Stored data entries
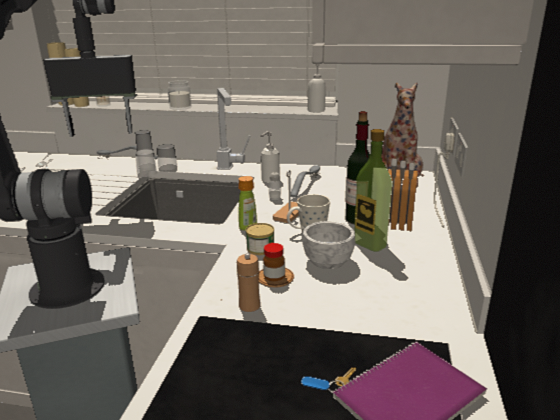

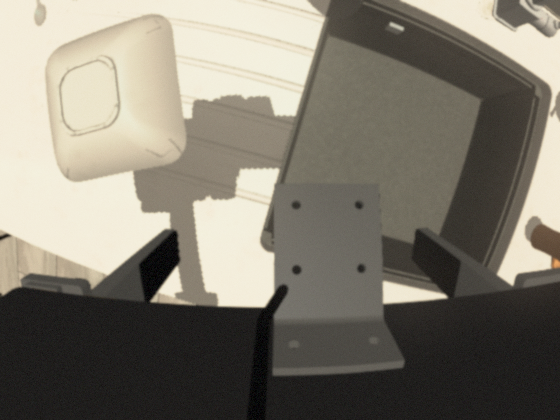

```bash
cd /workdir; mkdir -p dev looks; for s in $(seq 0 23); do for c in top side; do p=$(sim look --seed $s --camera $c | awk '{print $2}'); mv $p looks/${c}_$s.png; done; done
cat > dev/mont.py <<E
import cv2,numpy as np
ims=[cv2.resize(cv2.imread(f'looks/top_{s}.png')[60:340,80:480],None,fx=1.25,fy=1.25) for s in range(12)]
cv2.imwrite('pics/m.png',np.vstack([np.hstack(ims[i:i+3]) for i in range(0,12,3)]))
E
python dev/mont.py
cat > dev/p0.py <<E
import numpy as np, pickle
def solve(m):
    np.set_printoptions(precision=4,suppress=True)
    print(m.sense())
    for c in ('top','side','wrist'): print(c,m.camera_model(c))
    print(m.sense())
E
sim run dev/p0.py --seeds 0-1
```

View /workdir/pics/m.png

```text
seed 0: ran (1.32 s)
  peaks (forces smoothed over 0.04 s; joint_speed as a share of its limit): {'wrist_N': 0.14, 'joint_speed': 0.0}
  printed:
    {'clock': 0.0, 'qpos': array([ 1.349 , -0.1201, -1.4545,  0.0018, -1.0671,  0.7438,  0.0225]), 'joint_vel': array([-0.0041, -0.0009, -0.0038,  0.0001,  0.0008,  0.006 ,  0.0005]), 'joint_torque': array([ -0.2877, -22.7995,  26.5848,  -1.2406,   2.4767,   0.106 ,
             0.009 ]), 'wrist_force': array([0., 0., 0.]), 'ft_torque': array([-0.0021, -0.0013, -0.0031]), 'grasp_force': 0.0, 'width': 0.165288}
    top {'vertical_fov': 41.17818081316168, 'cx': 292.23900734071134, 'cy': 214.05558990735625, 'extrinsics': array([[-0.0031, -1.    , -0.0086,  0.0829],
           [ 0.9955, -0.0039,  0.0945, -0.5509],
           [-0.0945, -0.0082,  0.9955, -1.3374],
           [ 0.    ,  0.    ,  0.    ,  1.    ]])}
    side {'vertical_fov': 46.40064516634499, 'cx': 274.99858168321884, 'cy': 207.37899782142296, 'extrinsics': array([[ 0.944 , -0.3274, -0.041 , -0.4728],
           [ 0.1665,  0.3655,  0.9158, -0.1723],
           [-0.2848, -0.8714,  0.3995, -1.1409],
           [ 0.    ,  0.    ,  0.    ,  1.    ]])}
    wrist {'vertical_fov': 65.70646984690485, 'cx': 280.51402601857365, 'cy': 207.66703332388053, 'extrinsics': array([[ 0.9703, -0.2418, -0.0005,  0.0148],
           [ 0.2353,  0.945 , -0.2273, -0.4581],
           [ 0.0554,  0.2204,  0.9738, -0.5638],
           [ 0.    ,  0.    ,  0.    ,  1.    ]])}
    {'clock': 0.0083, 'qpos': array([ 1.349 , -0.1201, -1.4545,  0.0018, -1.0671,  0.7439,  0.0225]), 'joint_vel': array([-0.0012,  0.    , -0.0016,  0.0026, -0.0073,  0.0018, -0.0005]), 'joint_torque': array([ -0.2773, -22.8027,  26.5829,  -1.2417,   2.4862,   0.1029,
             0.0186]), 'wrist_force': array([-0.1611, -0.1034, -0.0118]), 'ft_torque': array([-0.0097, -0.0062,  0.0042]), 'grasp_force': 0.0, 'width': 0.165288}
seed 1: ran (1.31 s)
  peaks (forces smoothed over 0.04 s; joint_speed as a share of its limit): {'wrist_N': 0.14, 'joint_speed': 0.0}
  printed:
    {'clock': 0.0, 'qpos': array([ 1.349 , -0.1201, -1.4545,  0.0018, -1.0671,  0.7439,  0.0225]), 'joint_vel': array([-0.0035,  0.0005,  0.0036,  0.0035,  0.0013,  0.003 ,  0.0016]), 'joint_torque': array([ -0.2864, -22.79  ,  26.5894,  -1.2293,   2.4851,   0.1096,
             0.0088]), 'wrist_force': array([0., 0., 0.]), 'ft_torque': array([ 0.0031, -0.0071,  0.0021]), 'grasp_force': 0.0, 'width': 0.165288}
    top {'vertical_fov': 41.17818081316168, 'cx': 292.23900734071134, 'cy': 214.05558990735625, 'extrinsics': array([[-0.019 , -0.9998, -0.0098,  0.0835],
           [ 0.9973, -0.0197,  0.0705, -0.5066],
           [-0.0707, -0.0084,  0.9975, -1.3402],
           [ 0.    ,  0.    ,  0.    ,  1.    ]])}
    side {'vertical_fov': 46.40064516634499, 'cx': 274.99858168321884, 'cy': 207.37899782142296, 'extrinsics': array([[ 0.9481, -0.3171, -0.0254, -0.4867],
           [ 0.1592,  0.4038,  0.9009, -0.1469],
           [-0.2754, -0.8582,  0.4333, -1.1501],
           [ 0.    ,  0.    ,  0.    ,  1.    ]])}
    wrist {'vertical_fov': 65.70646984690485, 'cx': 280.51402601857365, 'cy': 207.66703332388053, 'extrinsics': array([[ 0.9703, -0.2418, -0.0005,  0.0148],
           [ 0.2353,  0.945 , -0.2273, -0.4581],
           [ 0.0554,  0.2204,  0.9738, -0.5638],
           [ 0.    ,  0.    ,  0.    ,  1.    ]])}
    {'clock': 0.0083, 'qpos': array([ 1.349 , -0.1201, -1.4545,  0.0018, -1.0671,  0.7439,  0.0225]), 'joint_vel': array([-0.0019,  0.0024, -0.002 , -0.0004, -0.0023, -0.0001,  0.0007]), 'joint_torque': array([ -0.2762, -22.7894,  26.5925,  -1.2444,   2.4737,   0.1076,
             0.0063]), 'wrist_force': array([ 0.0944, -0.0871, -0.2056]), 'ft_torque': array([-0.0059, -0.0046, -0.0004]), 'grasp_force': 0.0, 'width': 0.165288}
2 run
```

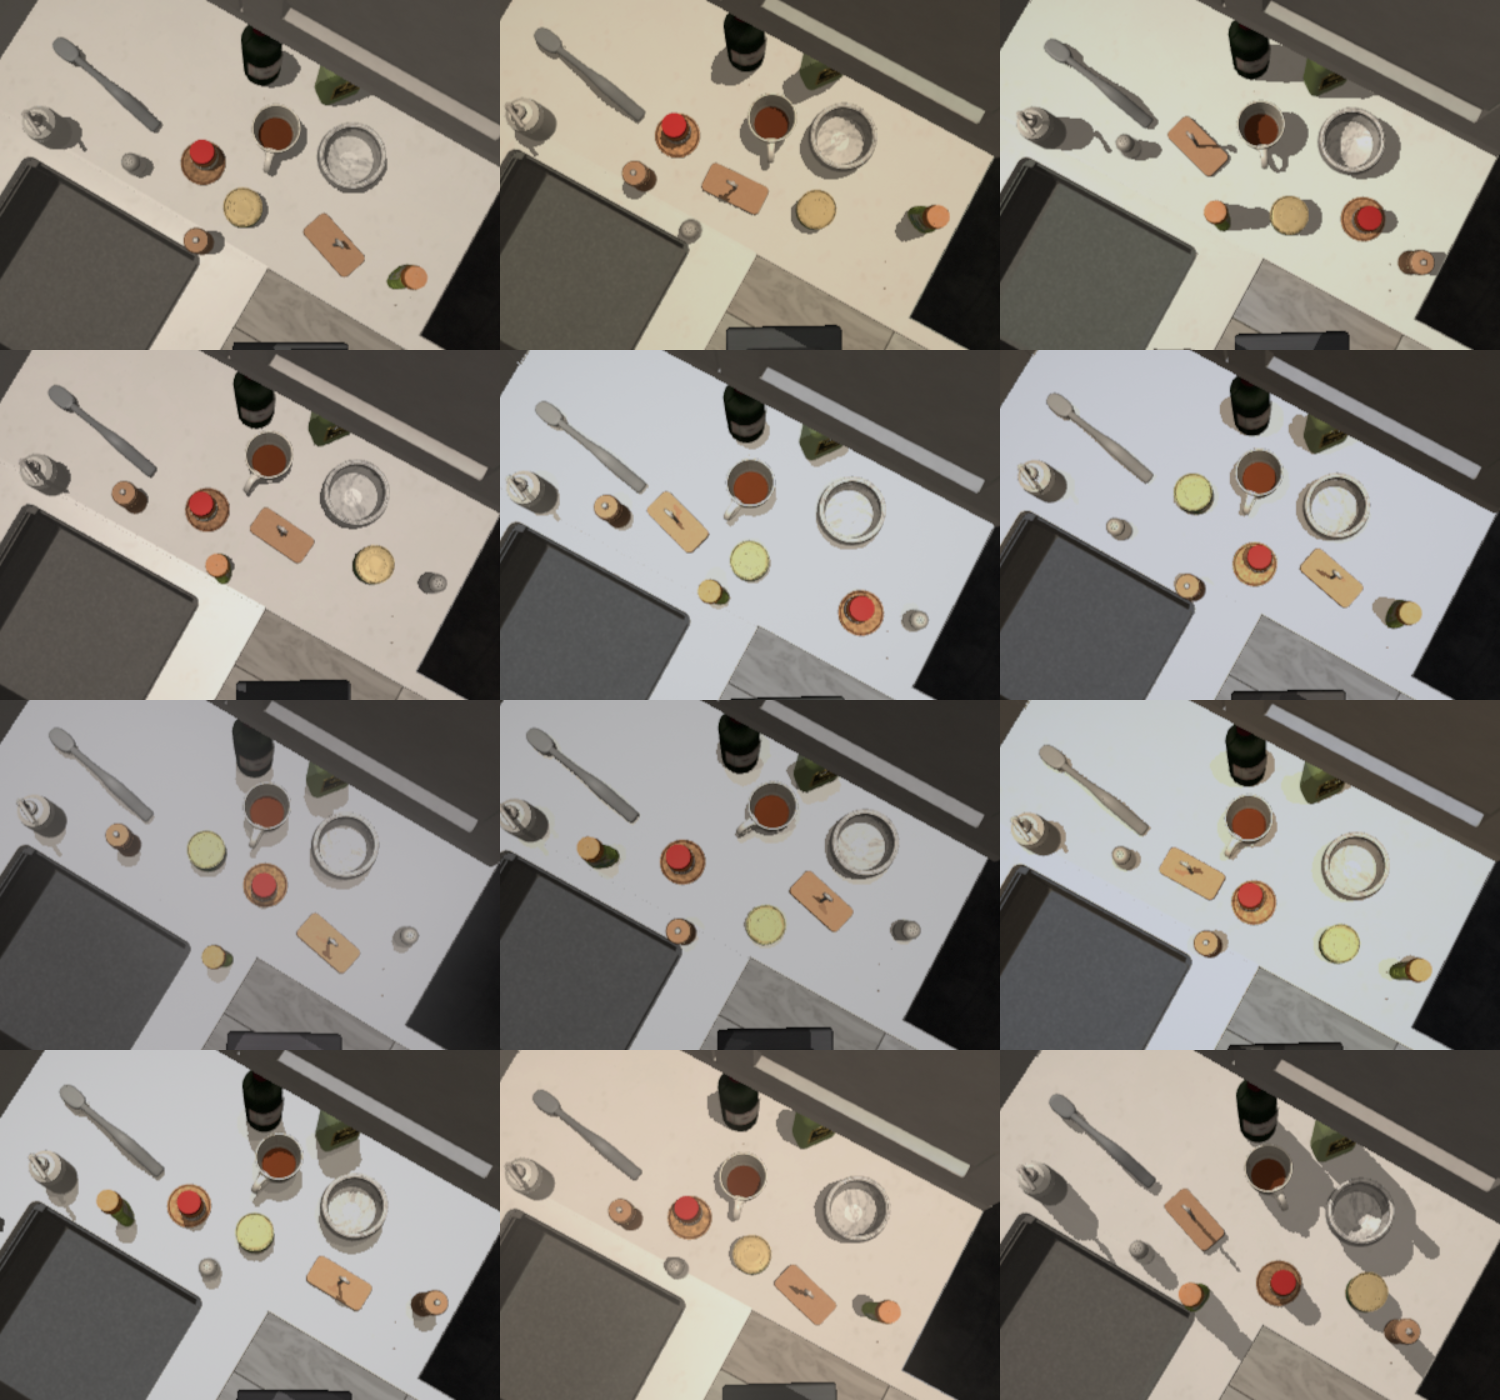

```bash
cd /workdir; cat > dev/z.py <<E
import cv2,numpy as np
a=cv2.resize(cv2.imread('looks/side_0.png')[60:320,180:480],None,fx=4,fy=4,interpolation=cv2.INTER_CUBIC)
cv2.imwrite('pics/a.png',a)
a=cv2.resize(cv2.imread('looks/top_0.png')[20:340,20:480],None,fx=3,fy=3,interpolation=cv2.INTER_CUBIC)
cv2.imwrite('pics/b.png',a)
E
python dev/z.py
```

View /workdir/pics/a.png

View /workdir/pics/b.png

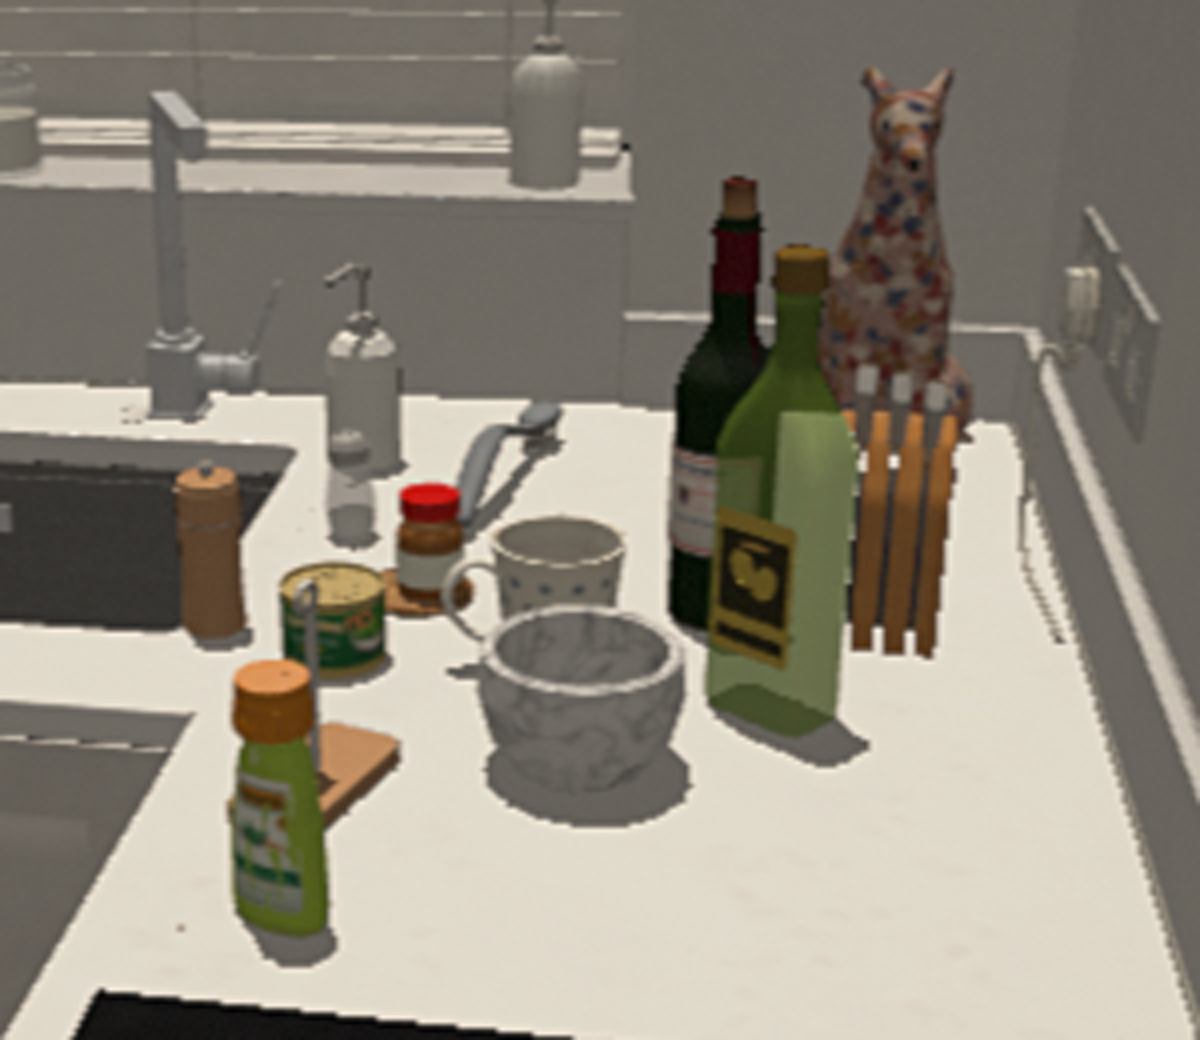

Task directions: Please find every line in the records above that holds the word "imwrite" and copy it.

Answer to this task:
cv2.imwrite('pics/m.png',np.vstack([np.hstack(ims[i:i+3]) for i in range(0,12,3)]))
cv2.imwrite('pics/a.png',a)
cv2.imwrite('pics/b.png',a)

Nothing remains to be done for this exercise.